ラブが、尻尾を勢いよく振りながら近づこうとするのを、光樹は慌ててリードを引いて止めた。
が、ふと、以前のことを思い出す。


あの時、ラブが鼻を近づけて匂いを嗅いだり、軽く舐めたりしても、ユラリアンたちはまったく反応しなかった。

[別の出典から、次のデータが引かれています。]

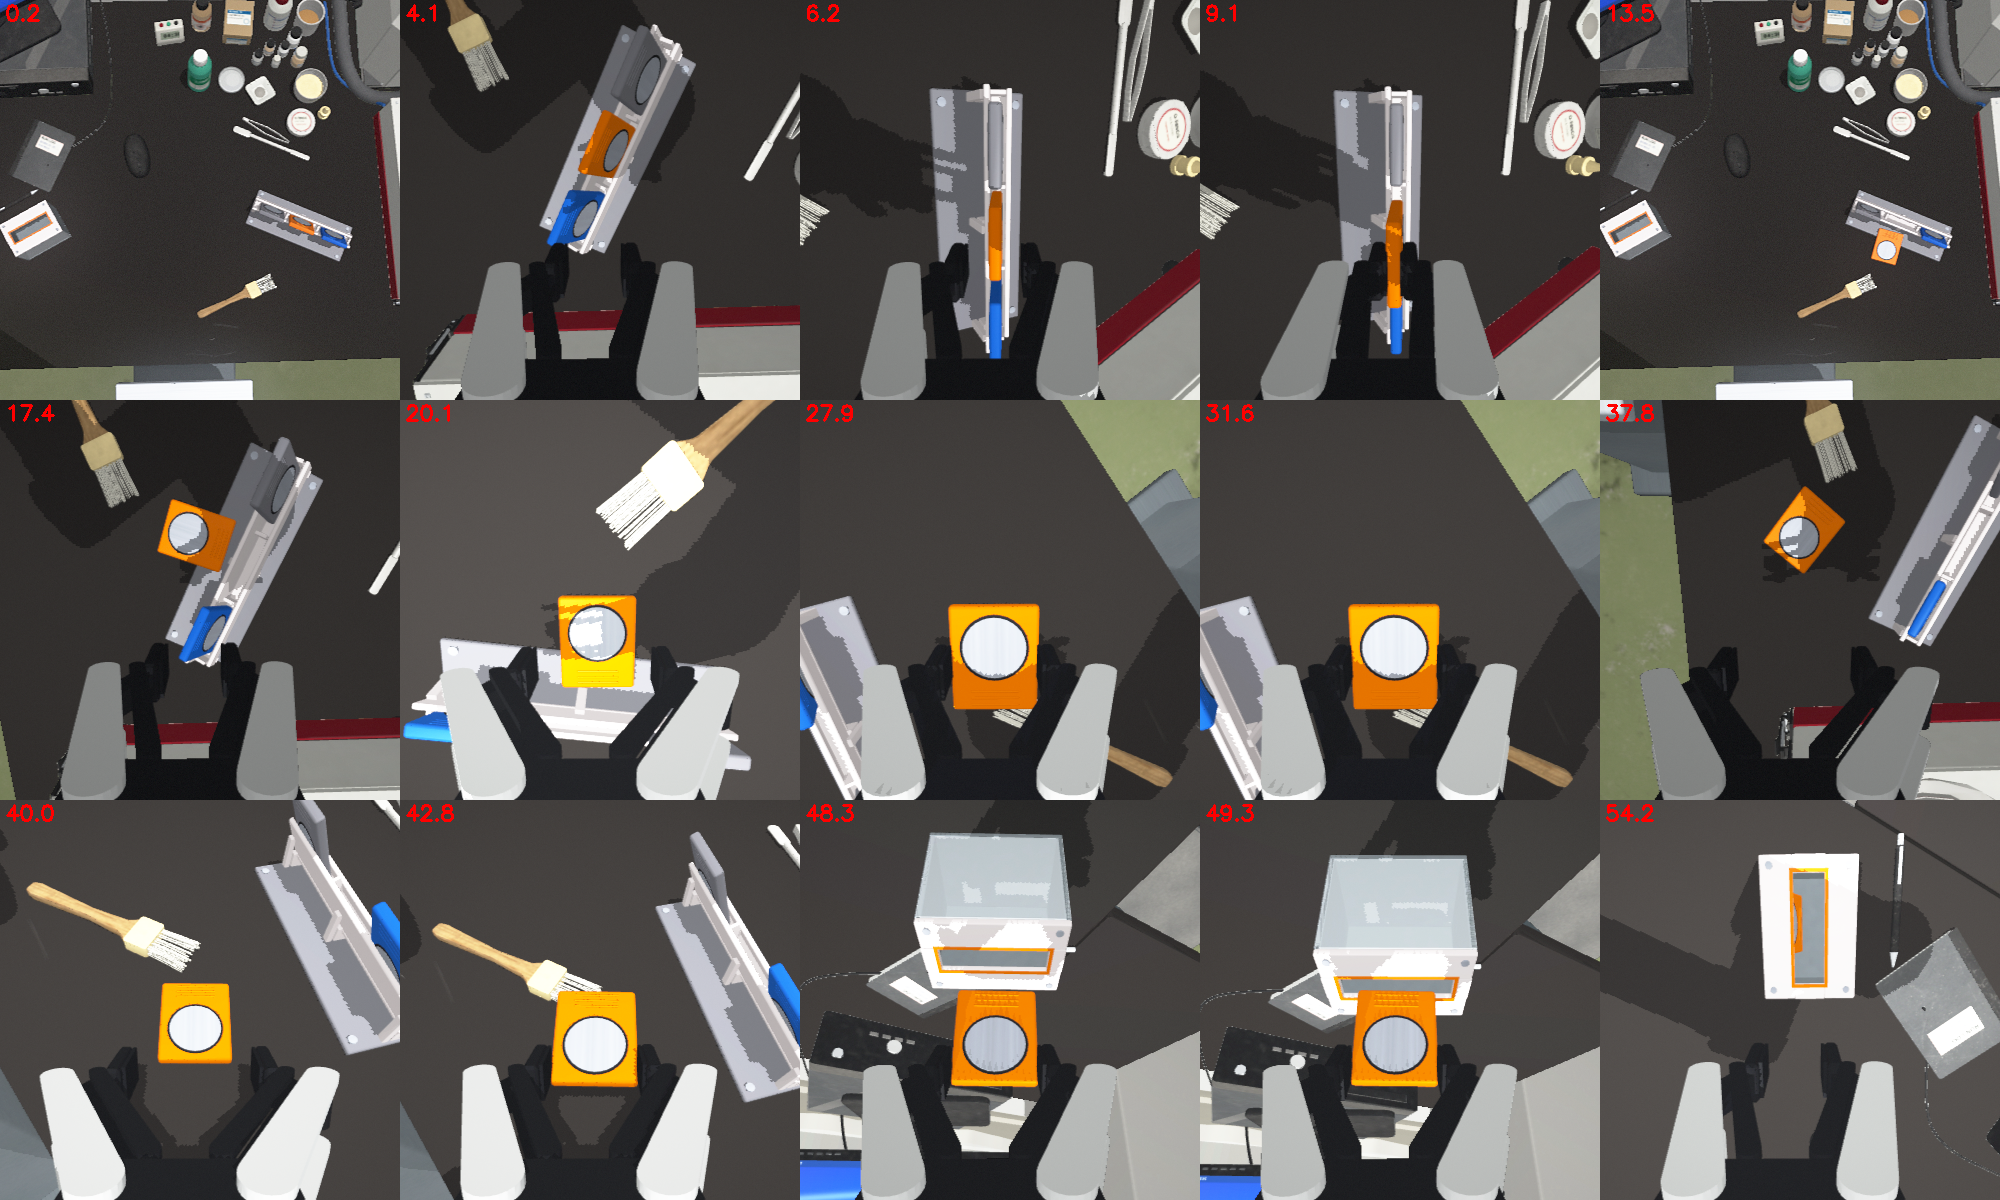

光樹は少し迷った末、リードの張りを慎重に緩め、ラブを自由にさせてみた。


緊張しながら見守っていると、ラブはまるで古い友達に挨拶するように、ユラリアンのキノコ状のかさ部分を鼻で軽く突っついて回った。
やはり、敵と見なされていないようだ。


「君たちの判断基準は、一体何なんだ?」


光樹はユラリアンの群れに向かって独り言のように尋ねてみた。
もちろん、返事はない。


引き抜こうとした人は、一瞬でどこかに飛ばされてしまった。
うっかり踏んでしまったワタナベも──あの時の衝撃は、今も鮮明に記憶に残っている。


ラブの足元に目を向けると、ラブは器用にユラリアンの根を避け、決して踏まないように歩いているように見えた。


光樹の好奇心が、静かに疼き始めた。


ゆっくりとユラリアンに近づき、その場にしゃがみこむ。
指をそっとかさの部分に近づけていく──あと少しで触れる、というところで、光樹は慌てて指を引っ込めた。


やっぱりやめよう。
どこかに飛ばされてしまったら、洒落にならない。
アオイと二度と会えなくなったら──そう思うだけで胸が張り裂けそうになる。


立ち上がって首を振り、視線を少し先のほうへ移した。
あの柱状の奇妙な空間の歪みは、今日もそこに存在していた。


( ワタナベの奴、どこに飛ばされたのかな…… )


陰鬱な思いにしばし佇み、それから小さく息を吐いた。
 

「ラブ、帰るぞ。」


ユラリアンの群れの前にいたラブに声をかけると、ラブは光樹を見上げて「わん!」と明るく一声。
それからトコトコと歩いて、光樹の真横にぴったり寄り添った。